Le second flip du musicien de l’époque - qui peut sembler ridicule aujourd'hui -, était de faire fonctionner un ordinateur PC, car pour celui qui manipulait Atari tout était extrêmement simple. Il suffisait de lancer la disquette du programme pour que celui-ci se trouve opérationnel au bout d’une minute, sans autre manipulation. Cette crainte était justifiée par les rumeurs qui entouraient le système Windows assez instable et discrédité – à juste titre - par les utilisateurs de Mac.

Or, finalement, en faisant des sauvegardes permanentes, l’utilisateur du PC n’avait qu’un devoir, celui de bien connaître son logiciel. S’il n’envisageait pas de programmer en langage machine, qu’importe alors la plate-forme puisque dans le cas des ordinateurs PC et Mac ce sont les logiciels qui « font » l’ordinateur.


AU TOURNANT DU 21e SIÈCLE

Au tournant du 21e siècle, le PC règne en maître. Au Windows 98 succèdera le XP. Le monde du PC s’ouvre de plus en plus vers l’informatique musicale avec un plus grand engagement… tout comme MacIntosh d’ailleurs ; le multimédia y étant pour beaucoup. C’est à cette époque que les développeurs PC s’attaquent au marché « grand public » et que le clan MacIntosh prospecte le monde professionnel. PC ou Mac, c'est avant tout une question d'éthique, car bien entendu chaque plate-forme possède ses produits de début et de haut de gamme.

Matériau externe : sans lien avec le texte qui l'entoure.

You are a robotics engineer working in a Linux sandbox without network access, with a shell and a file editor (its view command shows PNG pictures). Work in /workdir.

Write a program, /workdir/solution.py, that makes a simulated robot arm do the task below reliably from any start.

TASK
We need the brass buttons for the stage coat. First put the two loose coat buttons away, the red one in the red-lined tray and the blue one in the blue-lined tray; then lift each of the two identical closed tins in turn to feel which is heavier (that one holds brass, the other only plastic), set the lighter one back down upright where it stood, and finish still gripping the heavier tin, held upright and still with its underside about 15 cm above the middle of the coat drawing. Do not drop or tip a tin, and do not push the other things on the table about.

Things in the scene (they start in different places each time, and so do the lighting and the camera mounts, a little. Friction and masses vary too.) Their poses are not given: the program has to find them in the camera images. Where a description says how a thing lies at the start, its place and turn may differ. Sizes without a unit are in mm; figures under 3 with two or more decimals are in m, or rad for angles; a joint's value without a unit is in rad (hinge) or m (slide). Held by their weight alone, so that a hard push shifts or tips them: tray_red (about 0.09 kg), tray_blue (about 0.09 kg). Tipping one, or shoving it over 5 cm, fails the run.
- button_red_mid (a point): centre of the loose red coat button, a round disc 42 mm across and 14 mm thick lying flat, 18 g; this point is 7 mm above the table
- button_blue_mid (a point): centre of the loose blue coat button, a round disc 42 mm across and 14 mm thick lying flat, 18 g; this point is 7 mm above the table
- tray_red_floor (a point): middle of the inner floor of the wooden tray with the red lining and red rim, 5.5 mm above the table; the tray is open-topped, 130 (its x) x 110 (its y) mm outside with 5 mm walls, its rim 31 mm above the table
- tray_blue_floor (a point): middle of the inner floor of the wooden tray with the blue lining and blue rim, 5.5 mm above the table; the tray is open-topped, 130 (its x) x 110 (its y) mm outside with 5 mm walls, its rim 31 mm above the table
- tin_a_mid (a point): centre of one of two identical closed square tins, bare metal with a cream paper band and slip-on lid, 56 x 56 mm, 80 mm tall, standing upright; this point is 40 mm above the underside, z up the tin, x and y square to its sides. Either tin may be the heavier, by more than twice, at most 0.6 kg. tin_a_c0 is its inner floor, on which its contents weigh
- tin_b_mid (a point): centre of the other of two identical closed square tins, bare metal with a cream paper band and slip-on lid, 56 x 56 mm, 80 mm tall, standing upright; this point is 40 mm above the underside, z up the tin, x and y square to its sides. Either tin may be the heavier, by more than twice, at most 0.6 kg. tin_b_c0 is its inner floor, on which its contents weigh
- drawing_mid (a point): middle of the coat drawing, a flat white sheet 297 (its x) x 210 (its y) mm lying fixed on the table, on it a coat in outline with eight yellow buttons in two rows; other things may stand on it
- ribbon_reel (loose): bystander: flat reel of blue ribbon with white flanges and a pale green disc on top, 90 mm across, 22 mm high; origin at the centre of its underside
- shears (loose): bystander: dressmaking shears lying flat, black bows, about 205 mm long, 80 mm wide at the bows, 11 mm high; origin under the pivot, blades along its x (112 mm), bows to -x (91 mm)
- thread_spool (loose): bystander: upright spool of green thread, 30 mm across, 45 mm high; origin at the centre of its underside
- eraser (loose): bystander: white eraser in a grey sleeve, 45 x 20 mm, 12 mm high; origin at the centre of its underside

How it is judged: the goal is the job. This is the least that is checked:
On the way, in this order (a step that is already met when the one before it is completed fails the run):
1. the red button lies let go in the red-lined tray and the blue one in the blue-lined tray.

Si le « Plug and Play », qui fit le succès de MacIntosh, lui reste acquis, le système d’exploitation propre au PC a, quant à lui, bien évolué : icônes multiples, ascenseurs, multi-fenêtrage… Le marché du PC compte aujourd’hui près de 80 % d’adepte. Sa grande force réside toujours dans sa logithèque impressionnante et dans son assemblage qui peut être réalisé à la carte.